The holiday is scheduled for August 11 and 12, when the state's usual 6.25 percent sales tax rate will be waived for nearly every item up to a limit of $2,500.
State officials and the retail industry hope the move will give a big boost to retail spending, offsetting the loss of tax revenues.
The most popular purchases over the sales tax holiday weekend typically include big-ticket purchase such as furniture, appliances, computers and televisions, said Bill Rennie, vice president of said Retailers Association of Massachusetts vice president Bill Rennie.
Few other states off the wide-ranging exemption on taxes offered by Massachusetts. Many remove sales tax on clothing, shoes and computers to ease back-to-school shopping for parents.
The Massachusetts waiver excludes motor vehicles, motorboats, meals in restaurants, telecommunication services, natural gas, steam, electricity, and tobacco products.
For the upcoming weekend the association is projecting retail sales topping $500 million, far above levels seen on a typical summer weekend, when consumers often are thinking more about the beach than the shopping mall.
An early-August weekend would normally clock up retail sales of about $100 million, Rennie said. "It really gives a big boost to the retail economy over the weekend."
The sales tax holiday pulls millions of dollars out of state revenues, however. The state expects to forego about $21 million in revenue, said Anne Dufresne, spokeswoman for the Massachusetts Department of Revenue.
In the seven recent years the holiday has occurred, from 2004 to 2008, and again in 2010 and 2011, Dufresne said the state has foregone a total of $114 million in revenue.

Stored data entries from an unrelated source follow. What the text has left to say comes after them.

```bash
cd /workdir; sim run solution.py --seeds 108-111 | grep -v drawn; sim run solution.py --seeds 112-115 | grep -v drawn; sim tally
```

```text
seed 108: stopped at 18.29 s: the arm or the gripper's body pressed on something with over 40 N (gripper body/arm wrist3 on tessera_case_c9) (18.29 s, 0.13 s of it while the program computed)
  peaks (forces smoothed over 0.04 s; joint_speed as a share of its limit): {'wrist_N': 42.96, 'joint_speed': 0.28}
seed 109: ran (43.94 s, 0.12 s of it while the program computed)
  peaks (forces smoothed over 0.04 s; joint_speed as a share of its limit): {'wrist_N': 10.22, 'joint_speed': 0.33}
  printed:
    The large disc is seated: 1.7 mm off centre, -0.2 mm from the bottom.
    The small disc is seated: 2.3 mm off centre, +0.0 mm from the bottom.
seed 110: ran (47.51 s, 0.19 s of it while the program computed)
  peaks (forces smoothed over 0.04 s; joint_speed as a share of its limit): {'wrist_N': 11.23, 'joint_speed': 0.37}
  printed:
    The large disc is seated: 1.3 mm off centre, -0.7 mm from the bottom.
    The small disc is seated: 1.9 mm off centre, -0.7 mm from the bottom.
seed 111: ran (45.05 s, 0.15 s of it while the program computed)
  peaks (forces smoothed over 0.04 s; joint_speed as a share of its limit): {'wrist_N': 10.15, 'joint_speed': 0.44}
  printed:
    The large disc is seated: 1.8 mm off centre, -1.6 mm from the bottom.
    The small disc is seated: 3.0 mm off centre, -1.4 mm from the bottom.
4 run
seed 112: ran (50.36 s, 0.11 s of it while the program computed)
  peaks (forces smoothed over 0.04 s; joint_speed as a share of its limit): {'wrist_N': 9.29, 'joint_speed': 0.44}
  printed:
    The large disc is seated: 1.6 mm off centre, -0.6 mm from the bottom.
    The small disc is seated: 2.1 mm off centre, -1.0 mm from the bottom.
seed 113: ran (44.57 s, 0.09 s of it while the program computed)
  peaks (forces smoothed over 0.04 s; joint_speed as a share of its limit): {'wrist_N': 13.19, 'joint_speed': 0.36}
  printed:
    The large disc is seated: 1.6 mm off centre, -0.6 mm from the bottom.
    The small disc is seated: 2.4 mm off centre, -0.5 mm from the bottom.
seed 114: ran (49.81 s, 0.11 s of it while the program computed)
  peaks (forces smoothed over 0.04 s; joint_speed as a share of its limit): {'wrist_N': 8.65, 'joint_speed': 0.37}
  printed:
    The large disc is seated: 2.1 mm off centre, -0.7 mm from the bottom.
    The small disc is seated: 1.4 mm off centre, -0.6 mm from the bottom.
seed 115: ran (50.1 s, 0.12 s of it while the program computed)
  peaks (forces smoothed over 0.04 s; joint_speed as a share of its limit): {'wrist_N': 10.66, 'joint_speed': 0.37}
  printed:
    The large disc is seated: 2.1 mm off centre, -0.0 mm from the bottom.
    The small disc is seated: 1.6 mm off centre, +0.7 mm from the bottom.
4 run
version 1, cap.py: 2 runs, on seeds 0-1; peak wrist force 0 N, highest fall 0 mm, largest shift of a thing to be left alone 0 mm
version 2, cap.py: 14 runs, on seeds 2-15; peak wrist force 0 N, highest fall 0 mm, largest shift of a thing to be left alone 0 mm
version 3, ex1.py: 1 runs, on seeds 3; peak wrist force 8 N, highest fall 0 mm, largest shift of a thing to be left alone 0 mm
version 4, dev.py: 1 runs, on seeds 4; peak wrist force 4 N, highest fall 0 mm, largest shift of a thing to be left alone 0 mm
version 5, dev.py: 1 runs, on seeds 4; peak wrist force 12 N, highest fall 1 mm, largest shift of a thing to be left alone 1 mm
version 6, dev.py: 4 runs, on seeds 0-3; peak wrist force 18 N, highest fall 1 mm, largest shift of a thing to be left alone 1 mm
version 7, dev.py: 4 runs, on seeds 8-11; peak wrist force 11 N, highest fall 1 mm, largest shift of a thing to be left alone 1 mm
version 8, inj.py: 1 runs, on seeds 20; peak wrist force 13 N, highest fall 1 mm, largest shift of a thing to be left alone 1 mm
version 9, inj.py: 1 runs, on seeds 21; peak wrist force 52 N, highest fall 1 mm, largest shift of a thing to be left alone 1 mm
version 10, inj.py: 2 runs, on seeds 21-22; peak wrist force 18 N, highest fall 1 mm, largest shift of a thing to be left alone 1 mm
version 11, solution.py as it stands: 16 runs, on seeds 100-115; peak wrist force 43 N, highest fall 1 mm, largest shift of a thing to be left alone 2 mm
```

Lost revenue will be transferred from the Commonwealth Stabilization Fund, a reserve fund that enhances the state's financial stability, to the state's General Fund.
Sales tax holidays became popular during and after the U.S. recession that ended in 2009 as a way to entice cash-strapped consumers back to the stores.
The Tax Foundation, a nonpartisan research group, said 18 U.S. states will hold sales tax holidays in 2012, just below the peak of 19 in 2010.
The group said the holidays, while creating buzz, "do not promote economic growth or significantly increase consumer purchases" because they merely pull from future demand. Some retailers also raise prices during the holiday.